This definition is what our author seems to favor about power dynamics and feminism. “Feminism is a struggle to end sexist oppression. Therefore, it is necessarily a struggle to eradicate the ideology of domination” (Dicker 8). Our author concentrated on the domination of the female sex that has frequently shackled women into places of domesticity and obedience. The idea of domination, not just of the sexes, but the domination of one group upon another. This definition delineates that imperialism, colonialism, and capitalism are all notions that feminists should reject. Dicker travels through time by critiquing and analyzing how power dynamics can play when it comes to identifying oneself as a “feminist”. Feminists at the time encompassed more than just the right to vote for women, it encompassed “civil rights as well as opportunities for professional work, economic self-sufficiency, self-expression, and sexual freedom” (Dicker 12). This important idea was further conceptualized in the second wave of feminism during the 1960’s and 70’s. It was less about where ‘White middle-class women should fit into society’ and more about social and gender reconstruction of society. These second-wave feminists such as Shulamith Firestone, “understood women’s status as separate from their biology” and pushed towards a movement that women are not just babymakers (Dicker 13). These stereotypical power dynamics forced on women, such as domestication, are side effects of the social power systems that men dominate. Susan Doughlas thought that “the personal is political” meaning that the restriction on a women’s freedom from the power dynamic is meant for public discourse (Dicker 14). Those who are in power, husbands and bosses, are the ones that make gender-based assumptions that continually haunt women. Feminism pushes this ideology away and emphasizes the need for public action in order to work towards liberation.

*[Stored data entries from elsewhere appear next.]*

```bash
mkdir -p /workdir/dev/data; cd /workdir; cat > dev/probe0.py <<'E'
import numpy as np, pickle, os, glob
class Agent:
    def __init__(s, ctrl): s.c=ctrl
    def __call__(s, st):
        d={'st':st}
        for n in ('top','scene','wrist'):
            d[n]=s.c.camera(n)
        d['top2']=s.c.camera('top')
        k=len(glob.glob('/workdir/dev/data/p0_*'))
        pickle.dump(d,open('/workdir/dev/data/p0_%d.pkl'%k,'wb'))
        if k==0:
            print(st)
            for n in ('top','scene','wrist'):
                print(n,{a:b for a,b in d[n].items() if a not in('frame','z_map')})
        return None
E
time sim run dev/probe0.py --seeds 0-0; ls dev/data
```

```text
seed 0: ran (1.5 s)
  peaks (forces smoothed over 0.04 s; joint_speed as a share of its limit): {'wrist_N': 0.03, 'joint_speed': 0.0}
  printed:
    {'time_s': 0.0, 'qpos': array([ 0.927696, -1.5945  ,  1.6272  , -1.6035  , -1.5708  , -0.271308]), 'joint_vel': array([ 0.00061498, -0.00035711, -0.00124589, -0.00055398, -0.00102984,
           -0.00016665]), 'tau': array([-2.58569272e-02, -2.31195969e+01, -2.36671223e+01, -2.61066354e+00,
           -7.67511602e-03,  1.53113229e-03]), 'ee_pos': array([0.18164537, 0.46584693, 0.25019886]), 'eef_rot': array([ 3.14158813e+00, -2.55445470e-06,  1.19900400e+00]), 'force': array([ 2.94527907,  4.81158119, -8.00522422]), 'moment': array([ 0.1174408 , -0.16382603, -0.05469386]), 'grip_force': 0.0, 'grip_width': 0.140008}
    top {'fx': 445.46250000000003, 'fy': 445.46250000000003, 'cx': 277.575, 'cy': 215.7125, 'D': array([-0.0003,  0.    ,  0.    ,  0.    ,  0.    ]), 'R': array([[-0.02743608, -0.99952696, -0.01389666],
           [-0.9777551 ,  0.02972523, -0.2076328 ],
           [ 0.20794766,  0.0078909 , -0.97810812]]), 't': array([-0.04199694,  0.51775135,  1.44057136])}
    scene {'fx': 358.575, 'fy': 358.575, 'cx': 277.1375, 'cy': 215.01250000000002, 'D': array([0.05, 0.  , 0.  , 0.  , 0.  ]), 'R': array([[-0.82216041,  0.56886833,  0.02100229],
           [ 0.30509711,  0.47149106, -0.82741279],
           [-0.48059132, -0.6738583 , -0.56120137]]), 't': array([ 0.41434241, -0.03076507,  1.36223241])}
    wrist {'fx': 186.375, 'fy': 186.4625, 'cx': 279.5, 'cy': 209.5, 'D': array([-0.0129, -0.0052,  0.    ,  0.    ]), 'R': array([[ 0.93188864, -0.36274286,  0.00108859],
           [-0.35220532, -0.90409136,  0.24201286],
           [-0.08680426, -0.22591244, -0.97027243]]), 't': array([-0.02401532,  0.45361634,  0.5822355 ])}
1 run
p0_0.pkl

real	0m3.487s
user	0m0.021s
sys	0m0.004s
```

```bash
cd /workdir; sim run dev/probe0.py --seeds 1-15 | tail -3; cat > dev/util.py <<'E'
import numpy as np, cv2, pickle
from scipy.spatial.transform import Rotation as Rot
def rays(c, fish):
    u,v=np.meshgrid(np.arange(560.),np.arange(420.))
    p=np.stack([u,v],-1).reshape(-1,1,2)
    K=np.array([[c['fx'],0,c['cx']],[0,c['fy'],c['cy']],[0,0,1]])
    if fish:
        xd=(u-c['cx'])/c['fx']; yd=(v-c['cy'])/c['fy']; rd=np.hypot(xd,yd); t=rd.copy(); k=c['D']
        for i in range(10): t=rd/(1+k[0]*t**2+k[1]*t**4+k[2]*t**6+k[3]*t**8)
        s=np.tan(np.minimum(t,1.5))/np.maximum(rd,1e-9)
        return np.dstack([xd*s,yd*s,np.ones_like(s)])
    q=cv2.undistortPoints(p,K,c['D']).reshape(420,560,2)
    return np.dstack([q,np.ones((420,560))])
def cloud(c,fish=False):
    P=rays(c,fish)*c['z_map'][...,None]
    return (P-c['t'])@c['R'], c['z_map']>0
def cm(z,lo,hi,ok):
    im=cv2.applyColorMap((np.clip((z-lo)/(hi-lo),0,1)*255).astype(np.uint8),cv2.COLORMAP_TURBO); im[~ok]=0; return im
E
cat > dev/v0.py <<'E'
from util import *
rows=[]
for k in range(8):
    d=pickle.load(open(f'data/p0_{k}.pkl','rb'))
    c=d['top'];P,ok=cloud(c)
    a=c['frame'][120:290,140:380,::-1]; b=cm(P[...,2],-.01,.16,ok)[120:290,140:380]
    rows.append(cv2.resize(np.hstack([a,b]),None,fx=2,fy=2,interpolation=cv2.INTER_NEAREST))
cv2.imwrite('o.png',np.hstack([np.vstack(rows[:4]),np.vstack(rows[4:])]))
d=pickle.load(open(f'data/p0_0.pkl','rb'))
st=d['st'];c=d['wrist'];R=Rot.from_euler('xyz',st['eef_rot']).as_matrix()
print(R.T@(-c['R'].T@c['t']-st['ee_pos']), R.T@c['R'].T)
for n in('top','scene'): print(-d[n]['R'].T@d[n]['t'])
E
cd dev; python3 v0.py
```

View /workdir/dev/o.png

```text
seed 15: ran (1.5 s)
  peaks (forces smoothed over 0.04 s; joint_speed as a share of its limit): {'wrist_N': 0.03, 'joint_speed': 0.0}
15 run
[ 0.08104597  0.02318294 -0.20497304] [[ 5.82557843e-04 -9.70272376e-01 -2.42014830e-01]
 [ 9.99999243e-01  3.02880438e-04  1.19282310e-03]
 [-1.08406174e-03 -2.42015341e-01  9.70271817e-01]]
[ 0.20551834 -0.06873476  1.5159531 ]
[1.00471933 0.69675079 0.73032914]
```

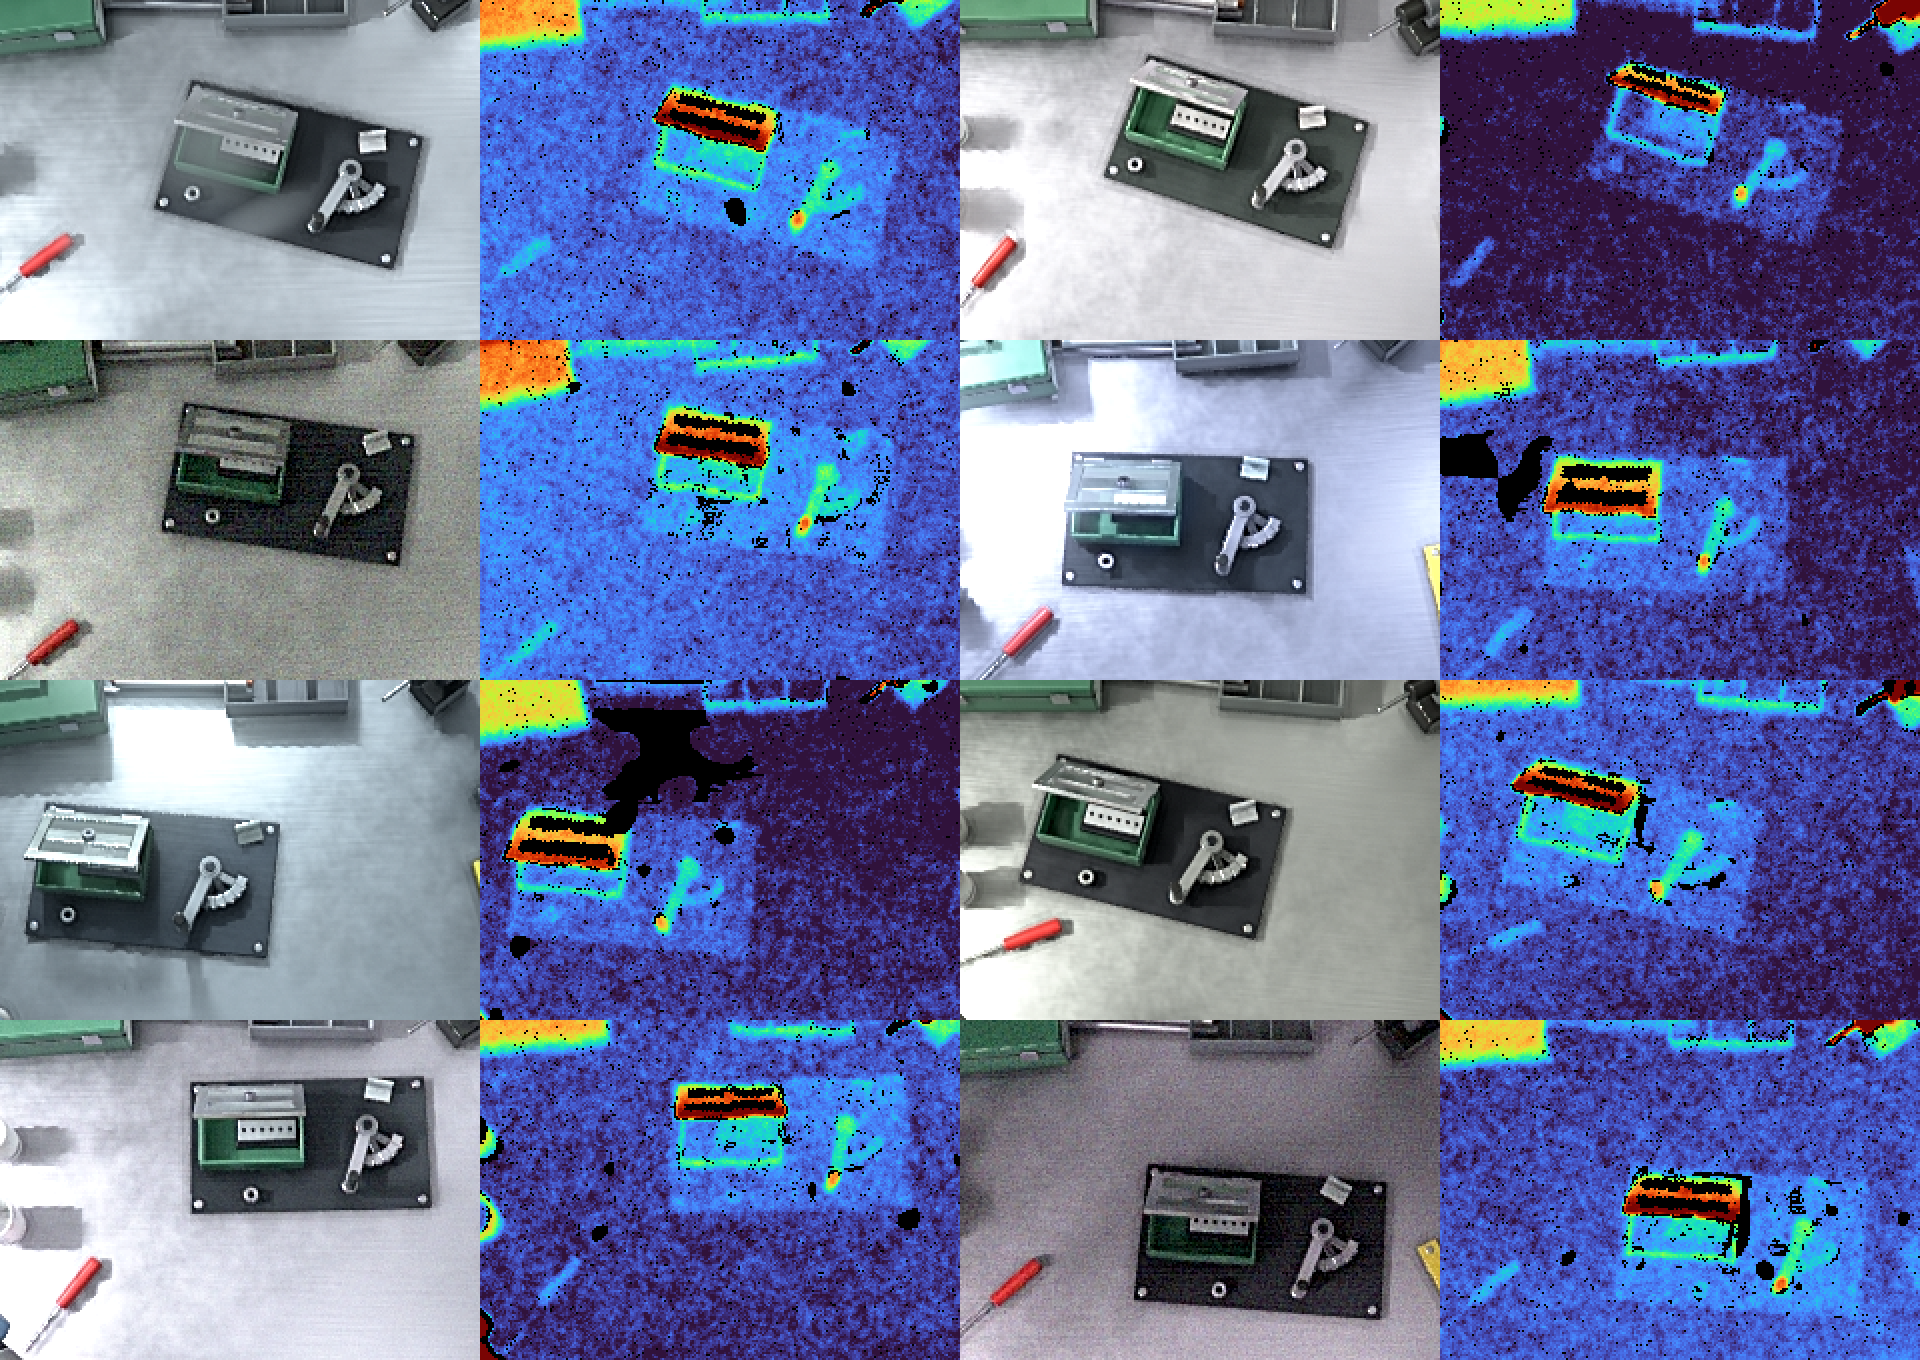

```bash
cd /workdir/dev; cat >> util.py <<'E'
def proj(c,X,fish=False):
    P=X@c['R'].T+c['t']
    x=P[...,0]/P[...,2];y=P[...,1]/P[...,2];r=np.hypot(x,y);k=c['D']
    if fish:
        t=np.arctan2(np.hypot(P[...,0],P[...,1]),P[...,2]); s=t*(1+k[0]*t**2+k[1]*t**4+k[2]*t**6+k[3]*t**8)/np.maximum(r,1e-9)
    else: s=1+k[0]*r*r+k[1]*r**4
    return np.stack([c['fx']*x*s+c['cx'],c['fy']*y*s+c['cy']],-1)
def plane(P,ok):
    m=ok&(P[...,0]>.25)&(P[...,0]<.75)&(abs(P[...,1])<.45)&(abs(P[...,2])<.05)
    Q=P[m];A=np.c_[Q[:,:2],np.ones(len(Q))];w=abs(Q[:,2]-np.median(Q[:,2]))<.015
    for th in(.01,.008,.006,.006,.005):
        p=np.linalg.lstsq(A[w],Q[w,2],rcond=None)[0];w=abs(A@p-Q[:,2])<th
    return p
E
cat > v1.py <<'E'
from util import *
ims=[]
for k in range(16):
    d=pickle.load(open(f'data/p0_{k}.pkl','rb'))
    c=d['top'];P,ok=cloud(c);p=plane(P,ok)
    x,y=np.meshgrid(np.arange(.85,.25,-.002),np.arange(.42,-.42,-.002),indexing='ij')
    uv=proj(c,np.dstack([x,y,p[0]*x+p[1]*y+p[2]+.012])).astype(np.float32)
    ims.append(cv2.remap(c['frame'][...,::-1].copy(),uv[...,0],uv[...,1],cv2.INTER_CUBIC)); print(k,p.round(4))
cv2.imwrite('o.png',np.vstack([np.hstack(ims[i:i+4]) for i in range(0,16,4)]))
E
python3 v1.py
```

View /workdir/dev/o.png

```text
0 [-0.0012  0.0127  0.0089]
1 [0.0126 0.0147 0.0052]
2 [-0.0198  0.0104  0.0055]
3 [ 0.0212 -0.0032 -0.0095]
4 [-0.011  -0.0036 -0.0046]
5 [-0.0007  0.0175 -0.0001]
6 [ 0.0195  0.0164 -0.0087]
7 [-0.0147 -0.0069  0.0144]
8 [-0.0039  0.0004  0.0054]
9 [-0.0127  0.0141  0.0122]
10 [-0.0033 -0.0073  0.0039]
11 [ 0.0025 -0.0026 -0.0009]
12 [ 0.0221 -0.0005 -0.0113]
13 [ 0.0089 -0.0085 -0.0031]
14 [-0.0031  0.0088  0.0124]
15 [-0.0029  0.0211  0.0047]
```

As Dicker discussed in the first few pages of her chapter, society places these depictions of what a feminist and a women’s role is supposed to look. However, Gay returns the conversation back into the hands of feminist themselves. Feminists aren’t supposed to be these individual celebrities placed on a “Feminist Pedestal” (Gay). Feminism is what the individual makes of it. It’s not a singular definition found in the Oxford Dictionary, but a “collective of individuals working towards liberation in a patriarchal society” (Gay). Due to power relations in a patriarchal society, there are several bad connotations that come with the word feminist. As Gay points out, many reject calling themselves feminists because all they see is the “bad figurehead”. By focusing on the individuals in a public discourse, we can see feminism as what the people are, flawed (Gay). In the era of reclaiming words, feminism is one that needs to be reclaimed to the imperfect, flawed individual working with other imperfect, flawed individuals towards the liberation from patriarchal shackles.
Take a Picture, It Will Last Longer
In the Victorian Era, women were expected to follow the doctrine known as the “cult of true womanhood”. Which includes piety, purity, domesticity, and finally submissiveness (Dicker 22). If your community saw you as a follower of these four beliefs, you were considered to be a ‘true woman’, hence the name. Many who were outcasted were mainly Black women and women who did not fit the four traits of a “true woman”. However, let’s discuss the treatment of women as a whole in the late 1800’s into the early 1900’s.
To begin, women all different race, economic background, and education all lived completely different lives. However, for many White, middle-class woman, it was about domination and control. Women were expected to live a domestic life, “obeying his [their husband] commands and accepting his punishments” (Dicker 22). Women, once married, lost access to their own name, their property, and their own physical body. Essentially, once married, women were their husband, and no longer seen as a separate human.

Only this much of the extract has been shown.